The UK’s FTSE 100 plummeted below the 5000 mark on Friday morning as fears of a double-dip recession in the US and across the EU continued to dominate investor sentiment.
It made a recovery though to trade up 14 points at 3.45 pm (London time), helped by a rally in mining shares chiefly gold and silver giant Fresnillo (+9.18%). However, it was the share price of the software company Autonomy that was leading the way, up by a substantial 73.34% after it was acquired by HP.
It follows what has been another dramatic week on the world’s financial markets.
Earlier in the week…
The better-than-expected GDP data from Japan rallied Asian markets and so too the FTSE 100 on Monday, which started the week in a positive manner ending up 30.55 points at 5350.58, despite continuing weaknesses in the banking sector. The Dow Jones added a more robust 213.88 points to finish at 11,482.90.
Tuesday, and the FTSE 100 stayed positive, but only just, adding 7.05 points to close at 5357.63 but the Dow Jones lost -76.97 points to 11,405.93. Investors were hoping to see evidence of firm leadership from within the EU following very poor GDP figures from across the eurozone on Tuesday. President Sarkozy and Chancellor Merkel held a media conference after their meeting on Tuesday afternoon and the two announced a proposal for a new economic government for the eurozone made up of all the member heads of state and to be led by an elected president. A new financial transactions tax was also tabled.
The FTSE 100 closed down 26.03 points at 5331.60 on Wednesday, as bank stocks such as Barclays (-4.2%) outweighed mining stocks, such as Eurasian Natural Resources (+3.7%). The Dow Jones gained just 4.28 points at 11,410.21. Investors were nervous but there was no evidence, at this point, of the extreme volatility seen last week.
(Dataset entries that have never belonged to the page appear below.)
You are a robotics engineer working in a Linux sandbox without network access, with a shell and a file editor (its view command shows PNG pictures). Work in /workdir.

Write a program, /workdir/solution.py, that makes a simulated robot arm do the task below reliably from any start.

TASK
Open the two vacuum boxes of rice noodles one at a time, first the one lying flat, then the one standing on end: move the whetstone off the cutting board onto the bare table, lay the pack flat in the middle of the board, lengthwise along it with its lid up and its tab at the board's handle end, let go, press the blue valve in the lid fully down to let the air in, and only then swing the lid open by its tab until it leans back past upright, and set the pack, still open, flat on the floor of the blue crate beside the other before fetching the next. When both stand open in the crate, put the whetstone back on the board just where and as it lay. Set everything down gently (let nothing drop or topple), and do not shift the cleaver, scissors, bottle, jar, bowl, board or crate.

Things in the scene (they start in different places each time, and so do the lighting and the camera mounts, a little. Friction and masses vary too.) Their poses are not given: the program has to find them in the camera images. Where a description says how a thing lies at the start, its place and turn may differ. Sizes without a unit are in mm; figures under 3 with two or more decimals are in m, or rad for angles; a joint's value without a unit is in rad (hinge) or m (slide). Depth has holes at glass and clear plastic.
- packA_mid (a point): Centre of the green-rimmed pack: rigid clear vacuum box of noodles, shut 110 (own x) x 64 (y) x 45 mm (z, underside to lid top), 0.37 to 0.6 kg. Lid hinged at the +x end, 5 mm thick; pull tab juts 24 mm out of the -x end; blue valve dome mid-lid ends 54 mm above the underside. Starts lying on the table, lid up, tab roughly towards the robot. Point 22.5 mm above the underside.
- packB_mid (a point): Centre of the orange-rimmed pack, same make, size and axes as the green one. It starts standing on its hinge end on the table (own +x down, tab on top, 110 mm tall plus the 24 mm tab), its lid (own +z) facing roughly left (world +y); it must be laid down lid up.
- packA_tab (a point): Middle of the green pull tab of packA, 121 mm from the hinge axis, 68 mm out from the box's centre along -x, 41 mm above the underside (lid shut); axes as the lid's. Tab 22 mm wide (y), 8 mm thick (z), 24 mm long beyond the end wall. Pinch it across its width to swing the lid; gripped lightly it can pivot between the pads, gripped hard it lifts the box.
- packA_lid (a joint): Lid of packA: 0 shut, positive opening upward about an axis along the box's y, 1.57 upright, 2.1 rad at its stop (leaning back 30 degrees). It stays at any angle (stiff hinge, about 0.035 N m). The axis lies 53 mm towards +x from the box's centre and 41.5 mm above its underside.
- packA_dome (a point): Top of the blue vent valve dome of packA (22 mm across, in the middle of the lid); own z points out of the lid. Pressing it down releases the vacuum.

And then, Thursday. Analysts at Morgan Stanley downgraded their global GDP growth forecast to 3.9% from 4.2% and its 2012 forecast to 3.8% from 4.5% before adding that they thought that the US and the eurozone were ‘dangerously close to recession’ because of ‘recent policy errors’. It was an unambiguous statement in what had been a pretty directionless week, and, it was what everyone was thinking. Investors pressed the panic button. Global stock indices went into freefall and the FTSE 100 ended Thursday 239.37 points down and the Dow lost 419.63 points.
UK: Inflation ticks up; unemployment rises; a surprise in the MPC minutes
Tuesday, and according to the Office for National Statistics (ONS) CPI inflation in the UK rose to 4.4% in July from 4.2% in June, while the RPI figure was unchanged at 5%.
The total jobless rate in the UK moved up from 7.7% to 7.9% according to figures released by the ONS on Wednesday; the total number of unemployed climbed by 38,000 to 2.49 million.
According to the latest Monetary Policy Committee minutes released this week all the nine members voted against an interest rate rise. And the latest retail sales figures from the ONS, out on Thursday, showed just a 0.2% growth for July after increasing 0.8% in June.
US: Negative manufacturing surveys; initial jobless claims back up; inflation rises
On Monday, the New York State manufacturing general business conditions index fell to minus 7.7 from minus 3.7. And there was more bad news to come for US manufacturing on Thursday as the Philadelphia Fed’s latest index of manufacturing activity fell to a negative of 30.7 in August from a positive 3.2 in July. That’s the lowest point it’s been since March 2009.
Despite these figures industrial production in the US climbed 0.9% in July from 0.4% previously.
According to figures from the Labor Department on Thursday, initial jobless claims climbed back above the current benchmark level of 400,000 at 408,000. The consumer price index in the US rose to 0.5% in July, up 3.6% from a year ago.